Millions of tons of hazardous wastes have been produced in the United States since World War II and have been dispersed into the air, into water, and on and under the ground. Much of this waste has accumulated in uncontrolled hazardous waste sites, and these sites are widespread across the nation. The U.S. Environmental Protection Agency (EPA) has identified more than 15,000 such sites; 1,371 are proposed for listing or are listed already on the National Priorities List (NPL). Assessment and remediation of these sites is proceeding under the direction of the U.S. EPA, with support of the national Superfund Trust.

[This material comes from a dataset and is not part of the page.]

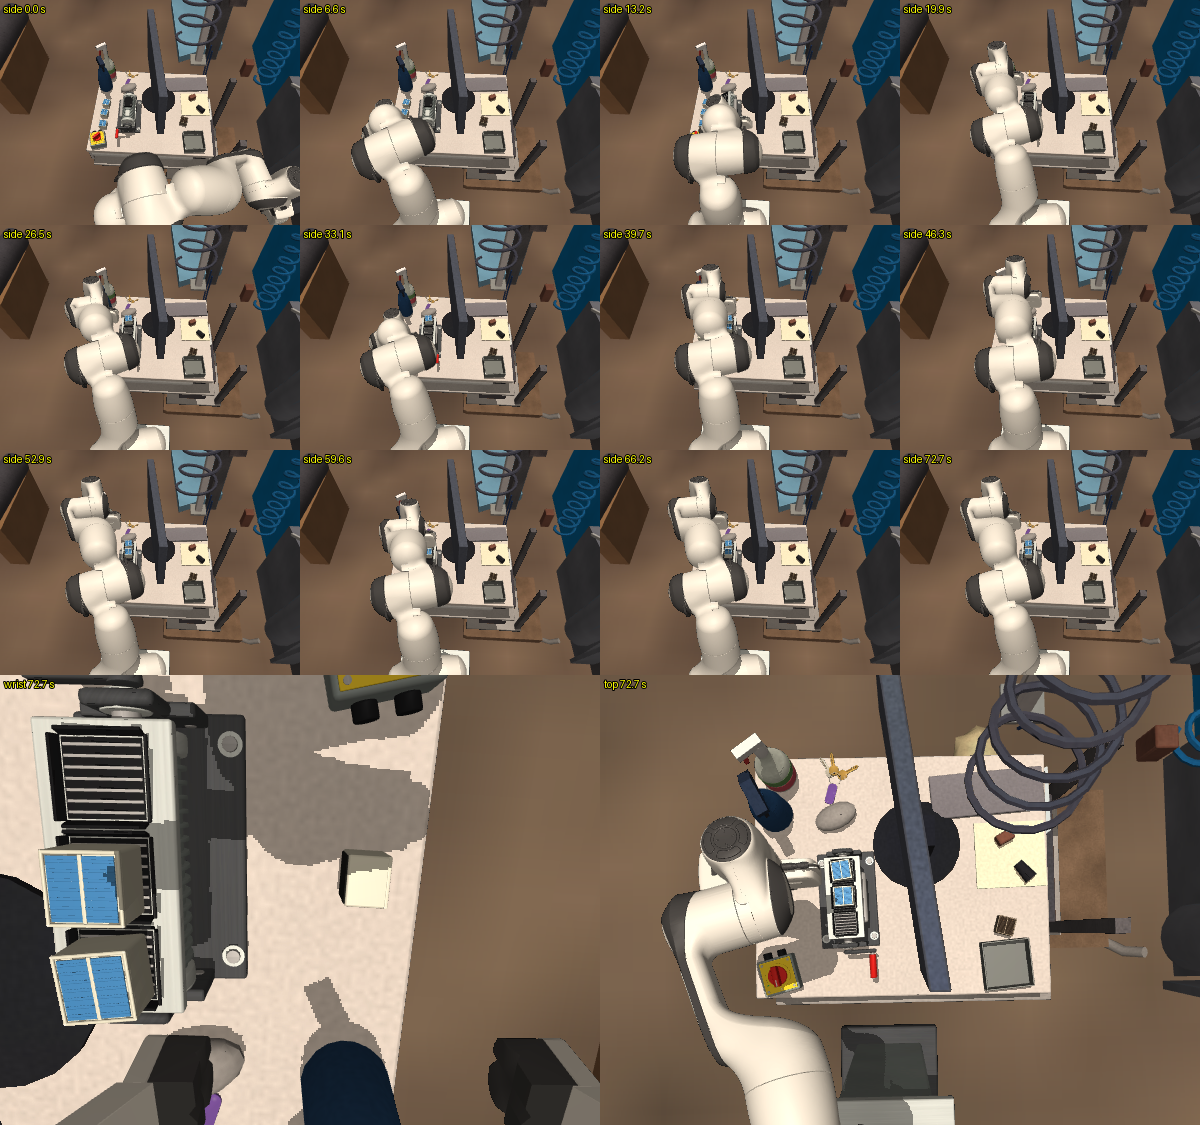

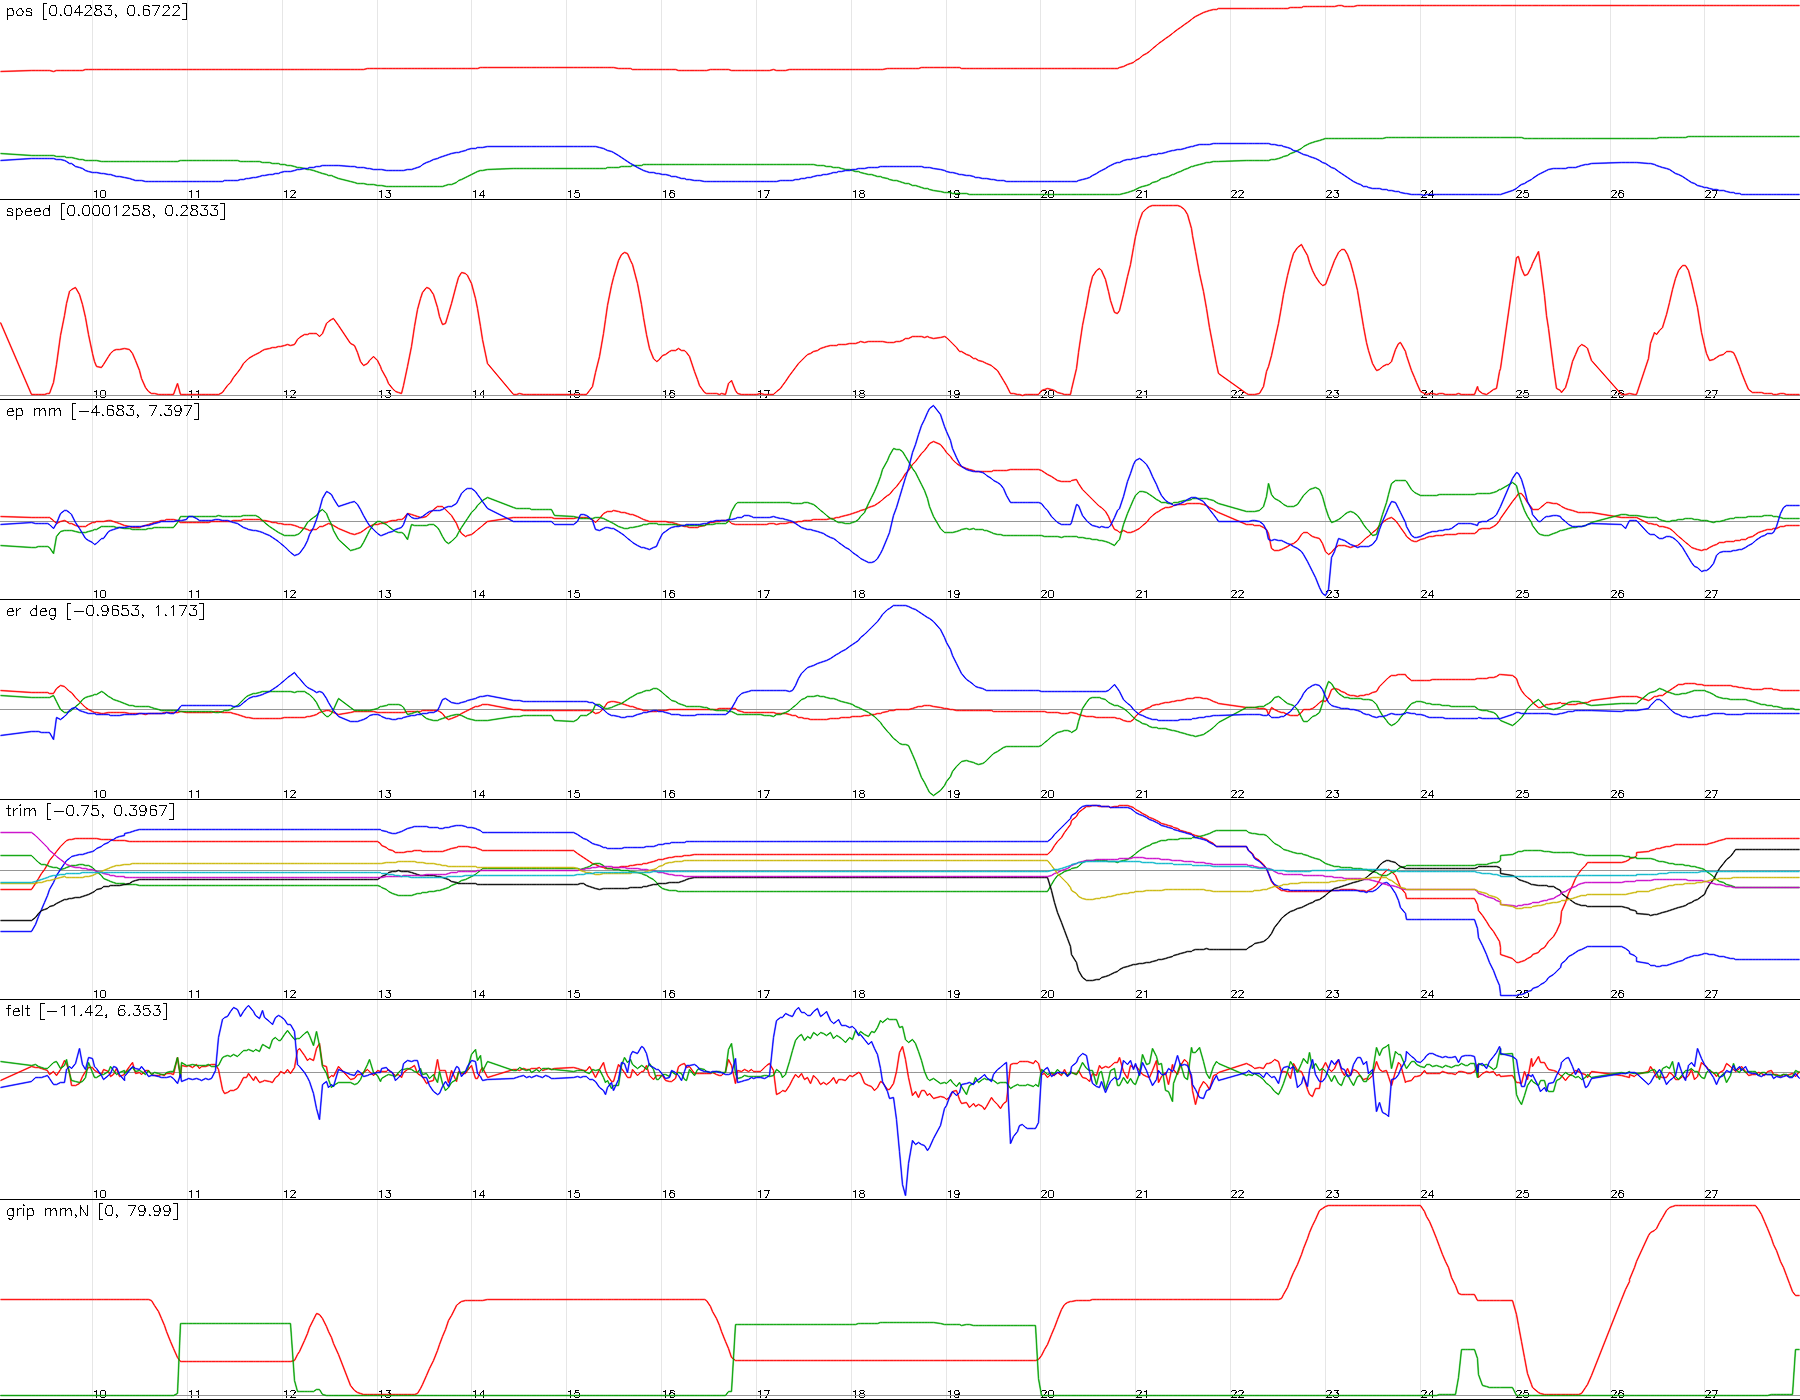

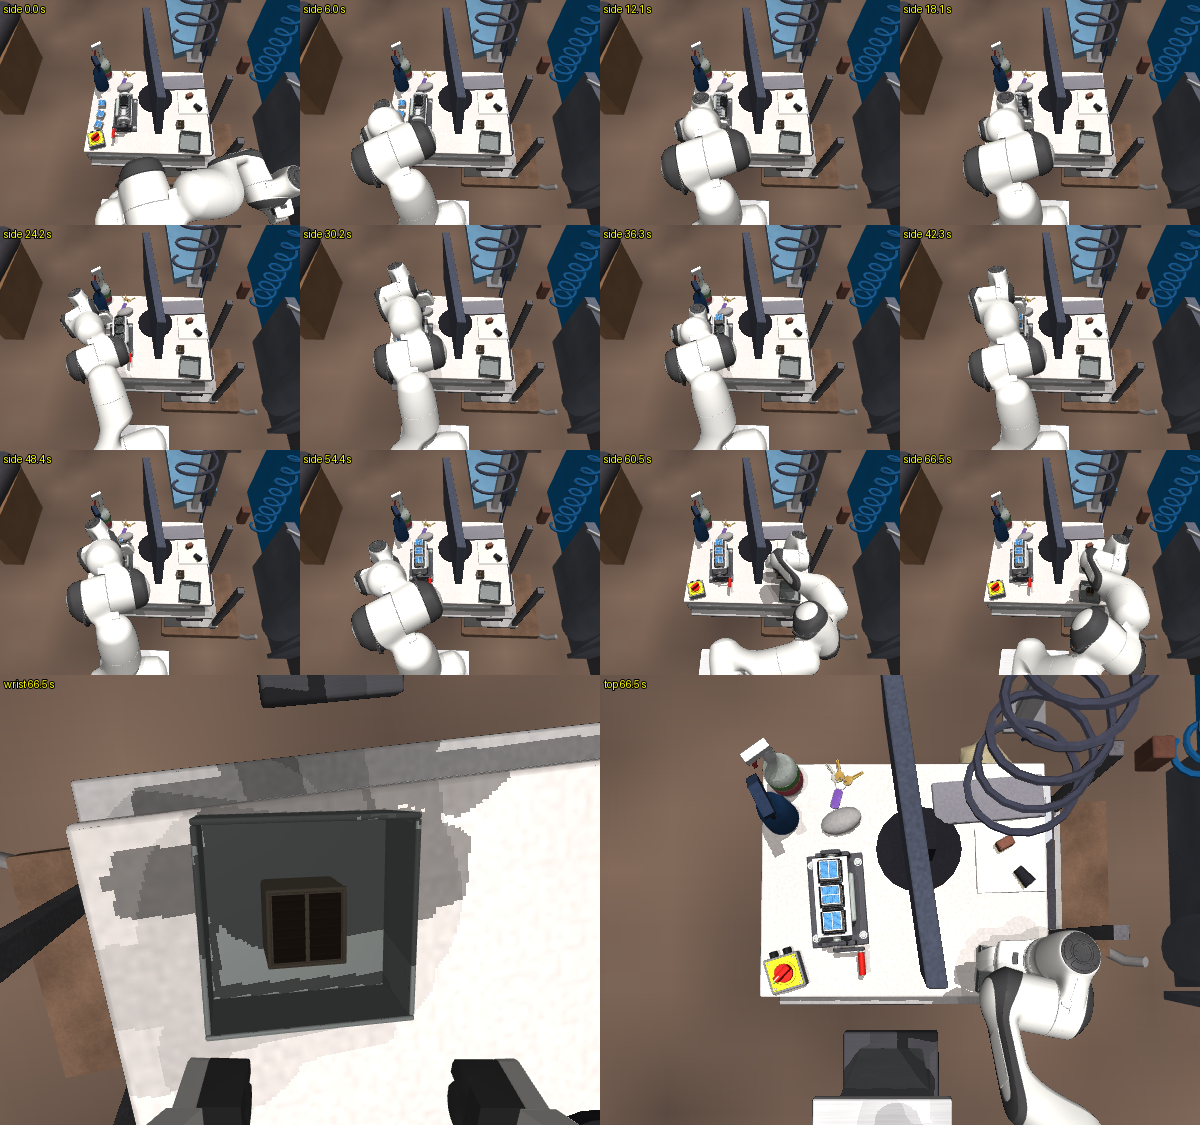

The majority (65-70%) of uncontrolled waste sites in the United States are waste storage and treatment facilities (including landfills) or former industrial properties. Many of these properties have been abandoned, and most have more than one major chemical contaminant. Less common are waste recycling facilities and mining sites, which may be active, inactive, or abandoned. Another group of hazardous waste sites is associated with federal government facilities, such as military facilities and nuclear energy complexes. The National Research Council has identified 17,482 contaminated sites at 1,855 military installations and 3,700 sites at 500 nuclear facilities. Some of these sites cover large geographic areas and are contaminated with very complex mixtures of wastes. The substances most commonly released into environmental media from uncontrolled hazardous waste sites are heavy metals and organic solvents: lead (59% of sites), trichlorethylene (53%), chromium (47%), benzene (46%), and arsenic (45%) (1).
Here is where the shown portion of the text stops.